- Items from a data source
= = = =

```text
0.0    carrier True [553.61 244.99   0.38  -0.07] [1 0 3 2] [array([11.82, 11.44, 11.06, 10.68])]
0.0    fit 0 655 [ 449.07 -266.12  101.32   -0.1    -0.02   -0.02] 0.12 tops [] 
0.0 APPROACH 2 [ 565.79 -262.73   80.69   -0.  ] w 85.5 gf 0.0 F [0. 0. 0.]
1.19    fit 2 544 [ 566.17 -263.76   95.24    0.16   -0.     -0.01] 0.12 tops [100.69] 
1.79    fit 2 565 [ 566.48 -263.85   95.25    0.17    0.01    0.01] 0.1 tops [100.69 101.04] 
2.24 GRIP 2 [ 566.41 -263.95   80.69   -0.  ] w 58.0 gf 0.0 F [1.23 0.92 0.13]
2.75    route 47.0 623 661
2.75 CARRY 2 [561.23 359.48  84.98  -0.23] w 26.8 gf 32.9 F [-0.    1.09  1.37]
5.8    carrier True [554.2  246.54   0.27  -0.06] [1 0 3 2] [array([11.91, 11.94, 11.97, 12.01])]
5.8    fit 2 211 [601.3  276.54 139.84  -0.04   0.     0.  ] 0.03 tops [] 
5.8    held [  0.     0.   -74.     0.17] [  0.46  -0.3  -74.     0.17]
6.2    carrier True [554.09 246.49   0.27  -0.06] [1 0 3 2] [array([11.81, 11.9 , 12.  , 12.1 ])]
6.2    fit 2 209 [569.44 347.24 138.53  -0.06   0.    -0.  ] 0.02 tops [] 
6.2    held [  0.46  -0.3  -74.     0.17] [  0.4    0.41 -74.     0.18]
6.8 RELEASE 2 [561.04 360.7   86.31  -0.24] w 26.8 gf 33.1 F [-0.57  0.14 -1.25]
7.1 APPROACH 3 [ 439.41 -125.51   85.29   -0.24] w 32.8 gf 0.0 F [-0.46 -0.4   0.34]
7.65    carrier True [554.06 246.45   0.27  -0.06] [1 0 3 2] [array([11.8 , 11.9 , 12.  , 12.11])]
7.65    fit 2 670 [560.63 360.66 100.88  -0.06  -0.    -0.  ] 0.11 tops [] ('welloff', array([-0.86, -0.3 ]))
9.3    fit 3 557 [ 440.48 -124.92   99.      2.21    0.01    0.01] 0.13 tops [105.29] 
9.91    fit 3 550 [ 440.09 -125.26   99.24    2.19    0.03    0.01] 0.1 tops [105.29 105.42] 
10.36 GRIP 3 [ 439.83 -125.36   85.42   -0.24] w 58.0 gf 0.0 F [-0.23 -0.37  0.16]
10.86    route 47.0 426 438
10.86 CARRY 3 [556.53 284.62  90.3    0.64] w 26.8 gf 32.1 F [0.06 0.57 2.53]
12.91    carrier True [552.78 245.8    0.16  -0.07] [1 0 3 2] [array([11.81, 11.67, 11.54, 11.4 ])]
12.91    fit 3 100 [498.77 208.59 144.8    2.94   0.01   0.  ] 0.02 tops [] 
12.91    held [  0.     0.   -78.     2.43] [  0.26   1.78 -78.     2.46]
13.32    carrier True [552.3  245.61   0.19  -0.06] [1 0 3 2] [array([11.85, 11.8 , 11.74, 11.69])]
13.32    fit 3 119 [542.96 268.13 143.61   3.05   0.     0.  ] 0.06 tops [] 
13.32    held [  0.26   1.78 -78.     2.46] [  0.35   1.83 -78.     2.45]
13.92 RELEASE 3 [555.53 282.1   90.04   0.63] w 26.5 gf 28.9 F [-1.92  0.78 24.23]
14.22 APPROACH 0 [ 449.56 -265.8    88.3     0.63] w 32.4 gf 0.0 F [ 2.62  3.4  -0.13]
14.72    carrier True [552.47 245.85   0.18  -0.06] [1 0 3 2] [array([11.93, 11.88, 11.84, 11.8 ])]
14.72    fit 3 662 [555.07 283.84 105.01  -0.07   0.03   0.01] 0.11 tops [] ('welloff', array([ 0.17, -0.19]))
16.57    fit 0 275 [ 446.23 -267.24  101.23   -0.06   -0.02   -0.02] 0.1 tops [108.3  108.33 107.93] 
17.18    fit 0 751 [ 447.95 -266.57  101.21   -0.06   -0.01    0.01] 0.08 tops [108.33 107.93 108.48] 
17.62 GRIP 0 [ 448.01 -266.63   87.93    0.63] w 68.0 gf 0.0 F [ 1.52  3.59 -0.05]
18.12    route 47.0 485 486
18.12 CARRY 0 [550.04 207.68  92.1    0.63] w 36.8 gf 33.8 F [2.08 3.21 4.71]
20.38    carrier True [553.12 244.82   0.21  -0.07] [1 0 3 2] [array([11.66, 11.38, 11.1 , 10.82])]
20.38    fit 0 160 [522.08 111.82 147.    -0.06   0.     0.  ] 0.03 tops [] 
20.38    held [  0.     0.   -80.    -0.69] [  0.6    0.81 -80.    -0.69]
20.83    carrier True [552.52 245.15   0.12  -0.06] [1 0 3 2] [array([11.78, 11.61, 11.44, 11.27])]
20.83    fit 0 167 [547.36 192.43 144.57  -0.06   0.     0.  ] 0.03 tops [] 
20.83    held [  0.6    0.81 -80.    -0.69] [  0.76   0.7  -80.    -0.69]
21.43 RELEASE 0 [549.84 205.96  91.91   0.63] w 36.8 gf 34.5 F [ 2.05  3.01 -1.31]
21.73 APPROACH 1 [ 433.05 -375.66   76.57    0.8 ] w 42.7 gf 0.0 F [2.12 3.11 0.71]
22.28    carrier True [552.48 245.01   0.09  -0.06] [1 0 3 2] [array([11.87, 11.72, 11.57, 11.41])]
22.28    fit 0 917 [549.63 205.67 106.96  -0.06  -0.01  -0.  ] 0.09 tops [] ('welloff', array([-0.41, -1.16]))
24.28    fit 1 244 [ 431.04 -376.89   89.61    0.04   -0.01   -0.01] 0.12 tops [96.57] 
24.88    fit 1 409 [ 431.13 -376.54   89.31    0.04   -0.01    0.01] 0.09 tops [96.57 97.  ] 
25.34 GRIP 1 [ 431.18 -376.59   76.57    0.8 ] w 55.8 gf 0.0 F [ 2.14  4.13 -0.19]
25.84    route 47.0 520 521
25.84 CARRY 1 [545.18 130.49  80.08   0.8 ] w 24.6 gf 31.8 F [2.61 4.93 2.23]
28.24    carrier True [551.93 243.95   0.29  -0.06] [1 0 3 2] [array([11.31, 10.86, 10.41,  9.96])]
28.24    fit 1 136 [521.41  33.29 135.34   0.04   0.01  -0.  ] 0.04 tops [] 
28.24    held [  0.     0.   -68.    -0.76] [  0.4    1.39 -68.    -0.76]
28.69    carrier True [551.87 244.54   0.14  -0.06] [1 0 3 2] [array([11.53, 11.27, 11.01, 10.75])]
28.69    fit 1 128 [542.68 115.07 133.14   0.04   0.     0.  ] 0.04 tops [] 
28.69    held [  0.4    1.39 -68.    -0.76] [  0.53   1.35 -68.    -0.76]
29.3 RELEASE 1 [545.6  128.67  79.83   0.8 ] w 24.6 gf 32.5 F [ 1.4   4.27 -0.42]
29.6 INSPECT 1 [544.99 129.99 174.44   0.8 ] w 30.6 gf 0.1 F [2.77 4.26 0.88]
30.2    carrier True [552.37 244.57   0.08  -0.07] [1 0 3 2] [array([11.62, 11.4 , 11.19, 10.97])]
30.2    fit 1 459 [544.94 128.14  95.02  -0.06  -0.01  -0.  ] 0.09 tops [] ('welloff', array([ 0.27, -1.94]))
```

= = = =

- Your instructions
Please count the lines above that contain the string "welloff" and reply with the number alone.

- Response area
4